Нет, не стану отдыхать больше, дойду. Хочется скорей… А если б к нему шла? Не торопилась бы. А ведь всю жизнь должна… Должна? Кому сказать? Кого спросить? Олюшка… Папа… Где вы, мои самые близкие? А мама? Как могла бросить одну?.. Почта не действует, проехать немыслимо, и так легко, так… Ты же любишь меня, а Нектария не любишь, не можешь любить. Если б защититься злобой, а мне тревожно за тебя, мне так жаль тебя, бесшабашная, беспомощная, маленькая. Что с тобой станет? Как ты? Не бросила бы меня — и мне бы не лезть в петлю.

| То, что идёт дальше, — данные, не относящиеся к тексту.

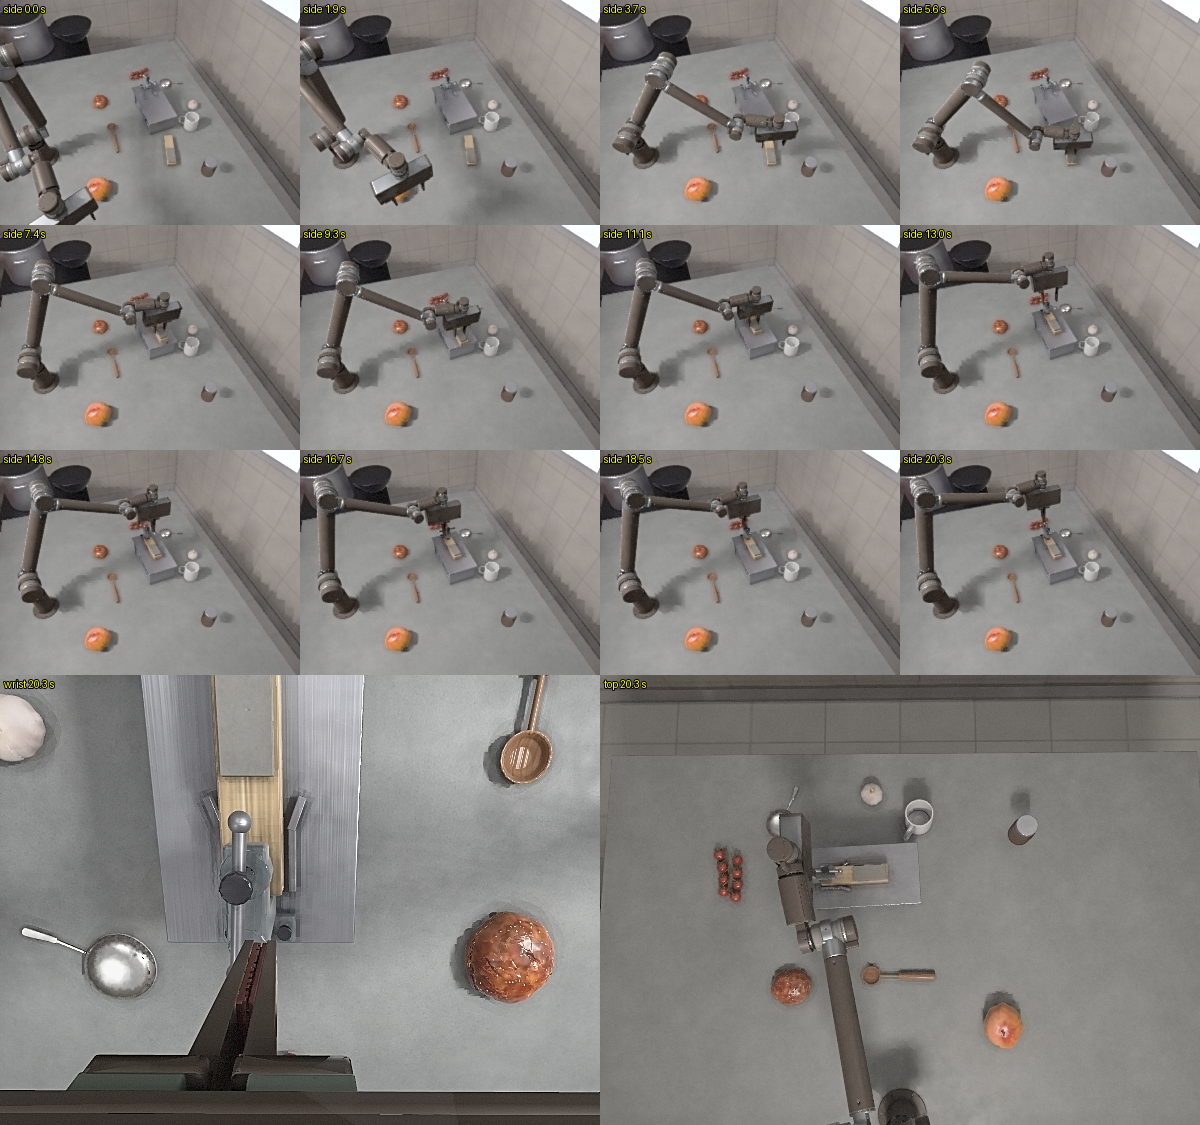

Закружилась голова, блестящие круги расплылись, затуманили день. Пришлось ухватиться за палисад, что шел вдоль тротуара, постоять. До чего же надоело, противно это полудохлое самочувствие. Что бы такое сделать? Право же, Анна Тарасовна идет к реке — ее синий передник, широкие белые рукава украинской рубахи. Несет большое что-то… корыто, кажется… я мальчата что-то несут… Петрусь на своих костыликах прыгает… Родной ты мой!

Виктория заторопилась, а ненадежные ноги задрожали, дыхание сбилось, и пришлось опять постоять. И опять она подумала, что никогда не заспешит с такой радостью к Станиславу Марковичу.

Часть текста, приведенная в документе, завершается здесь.